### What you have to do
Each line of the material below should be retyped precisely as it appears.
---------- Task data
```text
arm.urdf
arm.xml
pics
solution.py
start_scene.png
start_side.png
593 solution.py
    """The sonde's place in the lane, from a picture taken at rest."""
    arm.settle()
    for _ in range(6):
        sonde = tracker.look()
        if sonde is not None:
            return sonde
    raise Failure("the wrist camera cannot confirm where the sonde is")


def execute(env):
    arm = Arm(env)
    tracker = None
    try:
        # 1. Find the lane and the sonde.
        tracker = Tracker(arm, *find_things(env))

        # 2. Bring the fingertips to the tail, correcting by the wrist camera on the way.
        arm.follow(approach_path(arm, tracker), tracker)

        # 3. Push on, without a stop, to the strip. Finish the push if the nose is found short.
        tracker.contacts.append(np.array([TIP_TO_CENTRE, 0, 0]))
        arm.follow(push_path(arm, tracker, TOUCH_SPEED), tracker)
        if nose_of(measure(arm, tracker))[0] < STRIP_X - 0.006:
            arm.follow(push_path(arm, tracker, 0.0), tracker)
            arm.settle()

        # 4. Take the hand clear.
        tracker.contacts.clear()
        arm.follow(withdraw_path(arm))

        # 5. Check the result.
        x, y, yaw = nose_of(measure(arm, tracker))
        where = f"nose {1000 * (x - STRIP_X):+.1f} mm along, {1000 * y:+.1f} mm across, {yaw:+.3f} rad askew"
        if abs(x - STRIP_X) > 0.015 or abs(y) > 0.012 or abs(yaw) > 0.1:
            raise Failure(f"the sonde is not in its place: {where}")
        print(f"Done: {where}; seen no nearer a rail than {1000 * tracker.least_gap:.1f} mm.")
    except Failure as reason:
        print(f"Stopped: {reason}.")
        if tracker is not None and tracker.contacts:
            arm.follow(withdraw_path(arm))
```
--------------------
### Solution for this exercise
```text
arm.urdf
arm.xml
pics
solution.py
start_scene.png
start_side.png
593 solution.py
    """The sonde's place in the lane, from a picture taken at rest."""
    arm.settle()
    for _ in range(6):
        sonde = tracker.look()
        if sonde is not None:
            return sonde
    raise Failure("the wrist camera cannot confirm where the sonde is")


def execute(env):
    arm = Arm(env)
    tracker = None
    try:
        # 1. Find the lane and the sonde.
        tracker = Tracker(arm, *find_things(env))

        # 2. Bring the fingertips to the tail, correcting by the wrist camera on the way.
        arm.follow(approach_path(arm, tracker), tracker)

        # 3. Push on, without a stop, to the strip. Finish the push if the nose is found short.
        tracker.contacts.append(np.array([TIP_TO_CENTRE, 0, 0]))
        arm.follow(push_path(arm, tracker, TOUCH_SPEED), tracker)
        if nose_of(measure(arm, tracker))[0] < STRIP_X - 0.006:
            arm.follow(push_path(arm, tracker, 0.0), tracker)
            arm.settle()

        # 4. Take the hand clear.
        tracker.contacts.clear()
        arm.follow(withdraw_path(arm))

        # 5. Check the result.
        x, y, yaw = nose_of(measure(arm, tracker))
        where = f"nose {1000 * (x - STRIP_X):+.1f} mm along, {1000 * y:+.1f} mm across, {yaw:+.3f} rad askew"
        if abs(x - STRIP_X) > 0.015 or abs(y) > 0.012 or abs(yaw) > 0.1:
            raise Failure(f"the sonde is not in its place: {where}")
        print(f"Done: {where}; seen no nearer a rail than {1000 * tracker.least_gap:.1f} mm.")
    except Failure as reason:
        print(f"Stopped: {reason}.")
        if tracker is not None and tracker.contacts:
            arm.follow(withdraw_path(arm))
```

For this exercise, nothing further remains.